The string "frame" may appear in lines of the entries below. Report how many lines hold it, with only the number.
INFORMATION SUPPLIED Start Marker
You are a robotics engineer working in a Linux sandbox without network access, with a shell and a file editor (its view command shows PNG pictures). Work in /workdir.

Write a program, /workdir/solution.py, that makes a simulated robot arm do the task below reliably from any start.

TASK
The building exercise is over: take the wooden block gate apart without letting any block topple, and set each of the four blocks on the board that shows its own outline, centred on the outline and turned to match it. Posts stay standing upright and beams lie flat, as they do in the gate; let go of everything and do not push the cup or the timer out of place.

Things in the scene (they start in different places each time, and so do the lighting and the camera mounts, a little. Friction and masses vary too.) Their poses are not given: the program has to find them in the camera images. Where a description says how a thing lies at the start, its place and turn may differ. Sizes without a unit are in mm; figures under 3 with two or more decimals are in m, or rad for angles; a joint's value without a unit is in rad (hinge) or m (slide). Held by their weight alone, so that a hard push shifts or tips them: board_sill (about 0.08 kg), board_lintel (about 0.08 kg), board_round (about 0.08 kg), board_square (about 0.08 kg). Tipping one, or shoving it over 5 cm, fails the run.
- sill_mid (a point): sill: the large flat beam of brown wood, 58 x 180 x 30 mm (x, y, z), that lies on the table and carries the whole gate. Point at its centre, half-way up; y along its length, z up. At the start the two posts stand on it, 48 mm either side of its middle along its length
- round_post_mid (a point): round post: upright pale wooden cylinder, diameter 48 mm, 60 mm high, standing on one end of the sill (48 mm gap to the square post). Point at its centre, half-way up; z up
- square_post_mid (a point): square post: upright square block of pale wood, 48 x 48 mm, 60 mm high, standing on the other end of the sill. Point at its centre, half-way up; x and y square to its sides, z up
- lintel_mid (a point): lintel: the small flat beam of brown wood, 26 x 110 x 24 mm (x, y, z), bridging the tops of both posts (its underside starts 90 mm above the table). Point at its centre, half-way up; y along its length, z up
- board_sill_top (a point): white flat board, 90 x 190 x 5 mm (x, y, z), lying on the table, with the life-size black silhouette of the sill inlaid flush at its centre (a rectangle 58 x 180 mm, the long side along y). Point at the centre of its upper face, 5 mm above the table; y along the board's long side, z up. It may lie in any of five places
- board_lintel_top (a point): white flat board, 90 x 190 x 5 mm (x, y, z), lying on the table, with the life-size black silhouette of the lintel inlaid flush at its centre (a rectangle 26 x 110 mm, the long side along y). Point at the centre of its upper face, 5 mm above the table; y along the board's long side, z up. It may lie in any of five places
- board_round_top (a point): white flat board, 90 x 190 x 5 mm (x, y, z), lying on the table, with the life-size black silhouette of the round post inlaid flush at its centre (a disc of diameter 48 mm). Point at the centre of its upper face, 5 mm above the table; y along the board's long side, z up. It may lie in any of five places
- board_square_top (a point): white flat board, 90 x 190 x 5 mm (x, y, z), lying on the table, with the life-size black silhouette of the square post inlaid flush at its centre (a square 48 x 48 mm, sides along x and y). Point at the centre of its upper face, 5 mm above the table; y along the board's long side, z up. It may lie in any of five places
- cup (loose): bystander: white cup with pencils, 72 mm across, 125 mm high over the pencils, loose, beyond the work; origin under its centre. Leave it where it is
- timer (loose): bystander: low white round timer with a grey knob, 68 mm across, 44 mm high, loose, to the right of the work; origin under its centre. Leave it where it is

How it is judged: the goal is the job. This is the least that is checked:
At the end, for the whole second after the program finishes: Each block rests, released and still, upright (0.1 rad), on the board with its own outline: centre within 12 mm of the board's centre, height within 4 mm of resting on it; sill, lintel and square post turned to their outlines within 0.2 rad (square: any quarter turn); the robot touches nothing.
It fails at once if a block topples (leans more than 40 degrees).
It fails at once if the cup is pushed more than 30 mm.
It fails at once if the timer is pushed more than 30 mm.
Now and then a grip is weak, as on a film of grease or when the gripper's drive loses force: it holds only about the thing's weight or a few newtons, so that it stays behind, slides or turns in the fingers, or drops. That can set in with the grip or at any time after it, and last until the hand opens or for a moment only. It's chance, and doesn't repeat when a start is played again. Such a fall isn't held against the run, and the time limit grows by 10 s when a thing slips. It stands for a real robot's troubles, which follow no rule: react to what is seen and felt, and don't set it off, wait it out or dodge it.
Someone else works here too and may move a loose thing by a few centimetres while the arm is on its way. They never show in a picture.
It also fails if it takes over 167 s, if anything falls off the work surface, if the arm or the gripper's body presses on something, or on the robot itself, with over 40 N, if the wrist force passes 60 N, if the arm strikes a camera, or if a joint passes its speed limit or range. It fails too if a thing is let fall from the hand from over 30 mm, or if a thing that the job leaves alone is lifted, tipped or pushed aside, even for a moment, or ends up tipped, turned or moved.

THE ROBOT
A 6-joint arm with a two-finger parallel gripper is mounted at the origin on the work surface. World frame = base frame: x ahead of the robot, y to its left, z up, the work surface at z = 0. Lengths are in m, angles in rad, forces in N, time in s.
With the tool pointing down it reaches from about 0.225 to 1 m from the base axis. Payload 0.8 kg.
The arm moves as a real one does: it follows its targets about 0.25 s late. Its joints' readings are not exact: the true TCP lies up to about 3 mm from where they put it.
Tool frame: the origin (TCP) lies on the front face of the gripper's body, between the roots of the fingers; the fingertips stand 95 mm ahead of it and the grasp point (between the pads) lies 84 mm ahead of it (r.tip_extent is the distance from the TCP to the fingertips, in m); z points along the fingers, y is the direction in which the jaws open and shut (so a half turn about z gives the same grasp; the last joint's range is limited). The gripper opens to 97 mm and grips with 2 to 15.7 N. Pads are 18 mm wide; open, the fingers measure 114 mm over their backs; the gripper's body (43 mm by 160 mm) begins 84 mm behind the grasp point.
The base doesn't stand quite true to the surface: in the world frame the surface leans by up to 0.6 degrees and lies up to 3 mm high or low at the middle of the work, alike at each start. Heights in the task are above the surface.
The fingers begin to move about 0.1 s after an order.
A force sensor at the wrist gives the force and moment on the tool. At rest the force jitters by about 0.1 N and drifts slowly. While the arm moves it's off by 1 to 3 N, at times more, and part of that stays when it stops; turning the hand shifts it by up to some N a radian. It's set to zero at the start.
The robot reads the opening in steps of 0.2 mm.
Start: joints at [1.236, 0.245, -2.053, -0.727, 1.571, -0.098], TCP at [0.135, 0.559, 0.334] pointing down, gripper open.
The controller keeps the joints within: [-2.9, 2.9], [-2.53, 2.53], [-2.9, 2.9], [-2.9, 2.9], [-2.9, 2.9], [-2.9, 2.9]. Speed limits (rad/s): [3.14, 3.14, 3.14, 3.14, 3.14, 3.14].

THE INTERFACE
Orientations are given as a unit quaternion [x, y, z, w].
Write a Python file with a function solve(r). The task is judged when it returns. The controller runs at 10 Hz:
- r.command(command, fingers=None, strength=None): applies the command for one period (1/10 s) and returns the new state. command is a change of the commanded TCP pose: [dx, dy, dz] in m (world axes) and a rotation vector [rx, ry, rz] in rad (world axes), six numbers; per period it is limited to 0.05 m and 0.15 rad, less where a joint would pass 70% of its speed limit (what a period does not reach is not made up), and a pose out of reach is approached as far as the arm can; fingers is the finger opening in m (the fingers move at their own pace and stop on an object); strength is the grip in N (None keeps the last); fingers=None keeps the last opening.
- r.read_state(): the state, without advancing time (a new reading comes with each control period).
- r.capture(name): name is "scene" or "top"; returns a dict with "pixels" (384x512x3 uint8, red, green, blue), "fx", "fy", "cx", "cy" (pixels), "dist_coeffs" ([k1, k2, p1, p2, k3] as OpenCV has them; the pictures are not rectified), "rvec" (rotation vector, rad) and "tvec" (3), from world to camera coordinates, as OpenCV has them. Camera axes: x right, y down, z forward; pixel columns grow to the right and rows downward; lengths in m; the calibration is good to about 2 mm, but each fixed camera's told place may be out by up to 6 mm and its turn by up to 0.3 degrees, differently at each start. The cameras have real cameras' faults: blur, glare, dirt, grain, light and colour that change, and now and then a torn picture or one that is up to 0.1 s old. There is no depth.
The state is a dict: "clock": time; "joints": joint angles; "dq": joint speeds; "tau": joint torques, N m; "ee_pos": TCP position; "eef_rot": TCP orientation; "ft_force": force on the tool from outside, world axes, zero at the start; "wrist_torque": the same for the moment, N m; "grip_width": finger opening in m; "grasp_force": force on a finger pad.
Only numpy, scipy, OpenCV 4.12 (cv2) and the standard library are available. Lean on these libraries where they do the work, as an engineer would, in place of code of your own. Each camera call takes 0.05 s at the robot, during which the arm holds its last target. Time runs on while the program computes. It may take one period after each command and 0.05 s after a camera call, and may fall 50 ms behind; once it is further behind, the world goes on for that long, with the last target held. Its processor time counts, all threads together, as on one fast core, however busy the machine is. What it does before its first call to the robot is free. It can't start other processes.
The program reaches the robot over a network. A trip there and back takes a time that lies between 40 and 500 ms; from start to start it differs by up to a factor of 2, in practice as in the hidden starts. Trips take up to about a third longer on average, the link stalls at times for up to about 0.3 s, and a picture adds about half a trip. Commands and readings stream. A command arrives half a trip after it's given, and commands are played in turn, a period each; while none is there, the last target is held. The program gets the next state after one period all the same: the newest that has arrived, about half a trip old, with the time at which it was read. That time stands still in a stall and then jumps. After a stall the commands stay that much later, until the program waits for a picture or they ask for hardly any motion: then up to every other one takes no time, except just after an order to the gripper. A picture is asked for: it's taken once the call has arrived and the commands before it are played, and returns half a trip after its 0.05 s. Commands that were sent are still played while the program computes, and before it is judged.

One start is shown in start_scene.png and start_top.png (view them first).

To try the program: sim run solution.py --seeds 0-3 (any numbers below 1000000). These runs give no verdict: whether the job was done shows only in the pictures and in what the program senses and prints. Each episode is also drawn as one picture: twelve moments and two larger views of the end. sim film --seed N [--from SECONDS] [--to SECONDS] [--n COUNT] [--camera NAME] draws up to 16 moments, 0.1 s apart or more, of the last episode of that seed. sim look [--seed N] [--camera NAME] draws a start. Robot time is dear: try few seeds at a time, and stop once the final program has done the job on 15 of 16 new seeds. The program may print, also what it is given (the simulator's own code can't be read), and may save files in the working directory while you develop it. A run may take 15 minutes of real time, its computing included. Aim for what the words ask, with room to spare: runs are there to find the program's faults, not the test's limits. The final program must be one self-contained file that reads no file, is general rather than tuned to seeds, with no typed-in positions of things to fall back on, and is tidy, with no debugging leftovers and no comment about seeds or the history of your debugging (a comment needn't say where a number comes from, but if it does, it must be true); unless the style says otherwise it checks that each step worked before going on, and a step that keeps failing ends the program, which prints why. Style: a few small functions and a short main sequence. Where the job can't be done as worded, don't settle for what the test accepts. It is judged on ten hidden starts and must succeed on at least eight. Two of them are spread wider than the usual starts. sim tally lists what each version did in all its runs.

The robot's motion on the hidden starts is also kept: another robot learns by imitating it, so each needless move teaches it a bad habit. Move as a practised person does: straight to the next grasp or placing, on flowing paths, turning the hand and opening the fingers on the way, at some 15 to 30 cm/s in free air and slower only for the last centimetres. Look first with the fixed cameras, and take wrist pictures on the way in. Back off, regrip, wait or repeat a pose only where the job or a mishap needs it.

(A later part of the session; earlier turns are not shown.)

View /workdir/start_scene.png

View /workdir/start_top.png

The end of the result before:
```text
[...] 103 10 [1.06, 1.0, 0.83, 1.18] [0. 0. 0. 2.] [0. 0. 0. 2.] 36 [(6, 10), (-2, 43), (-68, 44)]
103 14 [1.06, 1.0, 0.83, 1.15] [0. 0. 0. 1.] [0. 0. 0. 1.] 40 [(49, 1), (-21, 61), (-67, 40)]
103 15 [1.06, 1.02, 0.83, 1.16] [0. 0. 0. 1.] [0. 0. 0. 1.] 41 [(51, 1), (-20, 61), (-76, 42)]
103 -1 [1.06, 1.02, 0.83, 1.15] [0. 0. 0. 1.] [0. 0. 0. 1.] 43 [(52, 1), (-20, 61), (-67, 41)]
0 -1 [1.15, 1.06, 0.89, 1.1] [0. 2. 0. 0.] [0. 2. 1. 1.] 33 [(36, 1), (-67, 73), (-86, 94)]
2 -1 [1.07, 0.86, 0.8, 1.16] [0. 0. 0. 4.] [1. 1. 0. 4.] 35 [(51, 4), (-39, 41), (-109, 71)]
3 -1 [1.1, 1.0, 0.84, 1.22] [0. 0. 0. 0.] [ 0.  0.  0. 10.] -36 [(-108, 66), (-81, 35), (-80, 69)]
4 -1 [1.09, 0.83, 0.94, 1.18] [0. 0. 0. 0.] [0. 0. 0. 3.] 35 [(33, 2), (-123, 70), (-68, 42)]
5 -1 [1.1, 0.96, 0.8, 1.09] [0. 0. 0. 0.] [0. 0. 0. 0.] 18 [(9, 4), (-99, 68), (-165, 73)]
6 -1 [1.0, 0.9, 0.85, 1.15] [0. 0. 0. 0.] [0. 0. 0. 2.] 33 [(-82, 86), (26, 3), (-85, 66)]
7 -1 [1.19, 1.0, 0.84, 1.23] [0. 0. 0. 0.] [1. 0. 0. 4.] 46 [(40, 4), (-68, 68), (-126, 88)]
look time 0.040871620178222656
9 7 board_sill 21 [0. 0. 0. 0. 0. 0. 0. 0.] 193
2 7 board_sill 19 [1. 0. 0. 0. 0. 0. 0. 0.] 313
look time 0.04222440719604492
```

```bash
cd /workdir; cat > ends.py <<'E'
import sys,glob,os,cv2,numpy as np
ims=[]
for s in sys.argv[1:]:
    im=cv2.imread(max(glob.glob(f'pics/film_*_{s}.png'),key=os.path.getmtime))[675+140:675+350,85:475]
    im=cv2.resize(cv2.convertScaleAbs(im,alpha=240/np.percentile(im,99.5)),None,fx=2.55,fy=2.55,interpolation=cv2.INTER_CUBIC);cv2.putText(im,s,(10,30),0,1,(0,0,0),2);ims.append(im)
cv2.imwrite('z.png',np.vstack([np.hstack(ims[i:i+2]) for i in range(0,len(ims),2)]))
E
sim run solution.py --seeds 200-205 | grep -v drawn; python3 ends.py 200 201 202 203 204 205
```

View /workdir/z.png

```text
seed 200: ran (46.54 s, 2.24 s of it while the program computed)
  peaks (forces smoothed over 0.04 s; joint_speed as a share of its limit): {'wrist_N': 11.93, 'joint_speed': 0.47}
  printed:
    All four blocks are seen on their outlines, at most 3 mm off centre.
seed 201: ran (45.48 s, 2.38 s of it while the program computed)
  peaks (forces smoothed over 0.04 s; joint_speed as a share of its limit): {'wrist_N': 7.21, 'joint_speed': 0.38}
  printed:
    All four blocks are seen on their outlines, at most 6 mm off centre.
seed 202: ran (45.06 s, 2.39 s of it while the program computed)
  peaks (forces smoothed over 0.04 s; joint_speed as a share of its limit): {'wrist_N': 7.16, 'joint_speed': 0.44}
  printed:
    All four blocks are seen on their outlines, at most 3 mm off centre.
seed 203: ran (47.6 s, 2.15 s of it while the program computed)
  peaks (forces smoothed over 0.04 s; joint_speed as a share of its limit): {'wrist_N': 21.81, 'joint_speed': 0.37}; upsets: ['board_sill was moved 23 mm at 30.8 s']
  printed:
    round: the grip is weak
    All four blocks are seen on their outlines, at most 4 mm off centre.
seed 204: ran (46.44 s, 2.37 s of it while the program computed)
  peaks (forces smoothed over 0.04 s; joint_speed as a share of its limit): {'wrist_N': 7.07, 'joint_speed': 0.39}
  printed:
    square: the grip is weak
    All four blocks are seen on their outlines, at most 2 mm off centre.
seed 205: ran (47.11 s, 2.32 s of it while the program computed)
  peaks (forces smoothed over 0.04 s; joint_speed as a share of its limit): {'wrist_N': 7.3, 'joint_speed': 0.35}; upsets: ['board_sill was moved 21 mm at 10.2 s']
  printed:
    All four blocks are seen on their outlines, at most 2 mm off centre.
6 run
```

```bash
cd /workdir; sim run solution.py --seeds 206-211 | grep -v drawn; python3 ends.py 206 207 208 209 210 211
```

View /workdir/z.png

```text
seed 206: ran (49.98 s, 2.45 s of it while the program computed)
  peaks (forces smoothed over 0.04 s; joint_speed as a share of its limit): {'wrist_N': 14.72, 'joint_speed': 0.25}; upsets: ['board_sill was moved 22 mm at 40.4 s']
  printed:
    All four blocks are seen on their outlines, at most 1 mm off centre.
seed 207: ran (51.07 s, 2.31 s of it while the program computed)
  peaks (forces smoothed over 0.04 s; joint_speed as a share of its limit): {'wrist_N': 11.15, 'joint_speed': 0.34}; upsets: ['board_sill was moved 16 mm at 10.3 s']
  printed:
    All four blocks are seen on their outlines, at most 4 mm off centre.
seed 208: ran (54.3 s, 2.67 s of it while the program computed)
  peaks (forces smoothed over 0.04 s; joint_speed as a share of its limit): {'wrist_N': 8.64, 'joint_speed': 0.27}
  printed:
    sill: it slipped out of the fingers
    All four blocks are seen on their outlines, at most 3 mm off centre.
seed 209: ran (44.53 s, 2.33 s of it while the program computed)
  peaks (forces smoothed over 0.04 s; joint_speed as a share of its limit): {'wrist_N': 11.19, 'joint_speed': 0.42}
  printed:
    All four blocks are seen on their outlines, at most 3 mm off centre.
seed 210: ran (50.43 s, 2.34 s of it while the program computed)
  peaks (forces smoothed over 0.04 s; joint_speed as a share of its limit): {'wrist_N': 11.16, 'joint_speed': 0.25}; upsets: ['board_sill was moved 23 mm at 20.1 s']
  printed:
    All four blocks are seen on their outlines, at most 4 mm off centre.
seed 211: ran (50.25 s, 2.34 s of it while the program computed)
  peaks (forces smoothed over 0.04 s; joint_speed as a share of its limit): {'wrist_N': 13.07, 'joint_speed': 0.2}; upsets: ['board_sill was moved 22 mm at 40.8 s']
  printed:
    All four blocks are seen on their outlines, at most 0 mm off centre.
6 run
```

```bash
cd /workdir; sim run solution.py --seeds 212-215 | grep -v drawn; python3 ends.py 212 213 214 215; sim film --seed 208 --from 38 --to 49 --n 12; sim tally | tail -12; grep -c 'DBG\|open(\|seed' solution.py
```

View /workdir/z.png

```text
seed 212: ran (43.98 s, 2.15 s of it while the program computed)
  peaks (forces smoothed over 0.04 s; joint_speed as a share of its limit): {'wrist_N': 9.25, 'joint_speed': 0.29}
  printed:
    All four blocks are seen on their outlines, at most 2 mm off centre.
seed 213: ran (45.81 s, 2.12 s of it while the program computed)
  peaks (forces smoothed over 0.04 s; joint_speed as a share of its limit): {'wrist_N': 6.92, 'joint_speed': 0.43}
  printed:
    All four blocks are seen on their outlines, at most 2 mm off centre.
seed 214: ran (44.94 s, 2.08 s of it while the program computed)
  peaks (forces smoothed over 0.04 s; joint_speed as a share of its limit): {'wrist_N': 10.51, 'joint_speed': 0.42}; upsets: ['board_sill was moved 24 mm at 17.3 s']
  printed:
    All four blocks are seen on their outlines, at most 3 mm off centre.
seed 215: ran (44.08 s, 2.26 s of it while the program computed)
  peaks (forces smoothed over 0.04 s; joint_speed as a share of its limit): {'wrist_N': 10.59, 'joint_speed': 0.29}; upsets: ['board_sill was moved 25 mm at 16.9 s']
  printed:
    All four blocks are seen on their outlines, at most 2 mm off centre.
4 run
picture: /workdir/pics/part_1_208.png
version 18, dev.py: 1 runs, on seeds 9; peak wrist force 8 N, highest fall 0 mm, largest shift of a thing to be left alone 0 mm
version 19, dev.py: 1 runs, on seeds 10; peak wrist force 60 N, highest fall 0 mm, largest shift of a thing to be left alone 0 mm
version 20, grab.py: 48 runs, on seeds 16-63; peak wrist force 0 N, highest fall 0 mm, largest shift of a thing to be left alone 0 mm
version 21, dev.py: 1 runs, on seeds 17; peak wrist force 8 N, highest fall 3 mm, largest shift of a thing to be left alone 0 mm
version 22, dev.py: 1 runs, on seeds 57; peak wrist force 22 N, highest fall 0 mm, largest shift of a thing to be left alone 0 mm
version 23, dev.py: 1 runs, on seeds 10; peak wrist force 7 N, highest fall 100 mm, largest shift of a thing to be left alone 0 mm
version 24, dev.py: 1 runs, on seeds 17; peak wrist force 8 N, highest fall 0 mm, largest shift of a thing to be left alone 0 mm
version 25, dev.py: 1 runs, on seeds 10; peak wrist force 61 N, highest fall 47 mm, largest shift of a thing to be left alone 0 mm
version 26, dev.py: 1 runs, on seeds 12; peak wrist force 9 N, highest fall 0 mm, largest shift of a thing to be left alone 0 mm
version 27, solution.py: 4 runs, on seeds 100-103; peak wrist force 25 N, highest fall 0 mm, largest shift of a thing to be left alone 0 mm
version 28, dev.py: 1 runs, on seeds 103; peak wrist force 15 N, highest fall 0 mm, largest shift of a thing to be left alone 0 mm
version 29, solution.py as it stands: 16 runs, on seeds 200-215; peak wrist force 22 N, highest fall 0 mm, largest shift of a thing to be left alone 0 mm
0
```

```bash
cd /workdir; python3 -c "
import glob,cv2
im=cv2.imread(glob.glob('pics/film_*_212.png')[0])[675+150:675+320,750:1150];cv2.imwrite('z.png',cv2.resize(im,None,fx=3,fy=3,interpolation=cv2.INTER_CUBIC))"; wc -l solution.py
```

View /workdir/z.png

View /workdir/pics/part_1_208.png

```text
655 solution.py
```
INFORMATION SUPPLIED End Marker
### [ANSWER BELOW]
3